This took a good bit longer than I expected :-) (hours, not minutes) so I haven't done any serious proof reading; please excuse grammar or spelling issues. Also, this is just one man's opinion and if I've got something wrong here or misrepresented anything, pin that on me and not on firstname.lastname@example.org or other members of the community.
Peter van der Woulde was the first to post questions, so he gets the first set of answers.
This is probably one of the most frequently asked questions and our process isn't based on a set in stone list of rules. As I'm sure you know, there are two types of flags we evaluate and set. The first is the "blocking" bug flag and the second is the "approval" patch flag. The blocking flag is for bugs which should stop the shipping of that particular release and the approval flag is for patches which should land during the freeze for that release.
It's probably also important to realize that there are about a dozen of us on email@example.com and we all come with different expertise. I am particularly focused on quality and how our testing and user communities will respond to each of the product releases. Others have a focus on things like Web standards, security, freezing and maintaining APIs, or the Mozilla application platform.

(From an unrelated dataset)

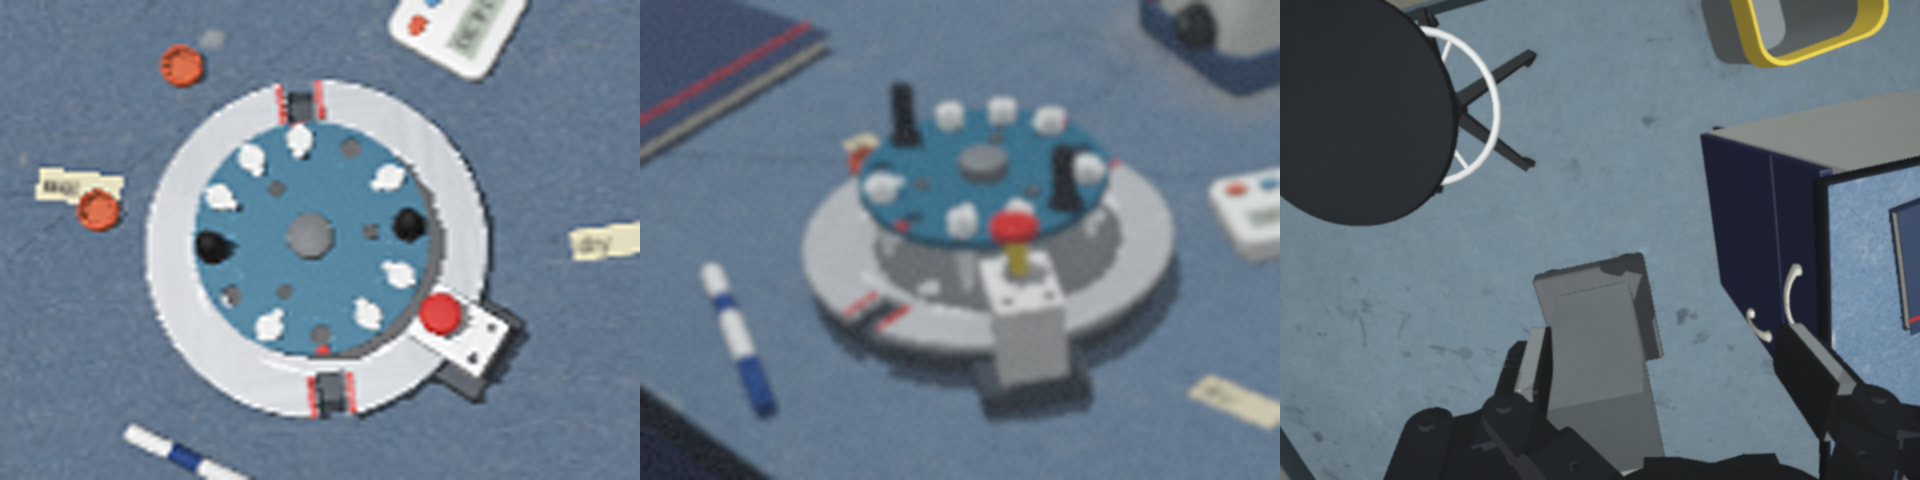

We all approach the plussing and minusing of bugs and patches with a somewhat different set of criteria.
There are a lot of factors that come in to play, but I think over the years all of drivers have come to settle on some basic tenants.
First, our criteria for alpha, beta, and final cycle changes are all different. We're going to have a different approach to determining whether or not a bug should block an alpha release than we would for a final release. We're also going to be a bit more relaxed about the kinds of patches we approve to land during an alpha freeze than we would for a final release freeze.
Alpha cycles can absorb more risk than beta and final cycles so we're likely to try to use firstname.lastname@example.org's influence to get high risk patches (including features, major code rewrites or reorganizations) landed in the alpha cycles. I'd certainly rather hold an alpha release for a day or two in order to get the added testing on a major new feature before beta and I'd be willing to approve the landing of that change during the alpha freeze when I might push out lower-impact changes to the beta. It is sometimes a bit odd that we approve higher risk changes and deny lower risk changes, but there's some sanity behind it :-)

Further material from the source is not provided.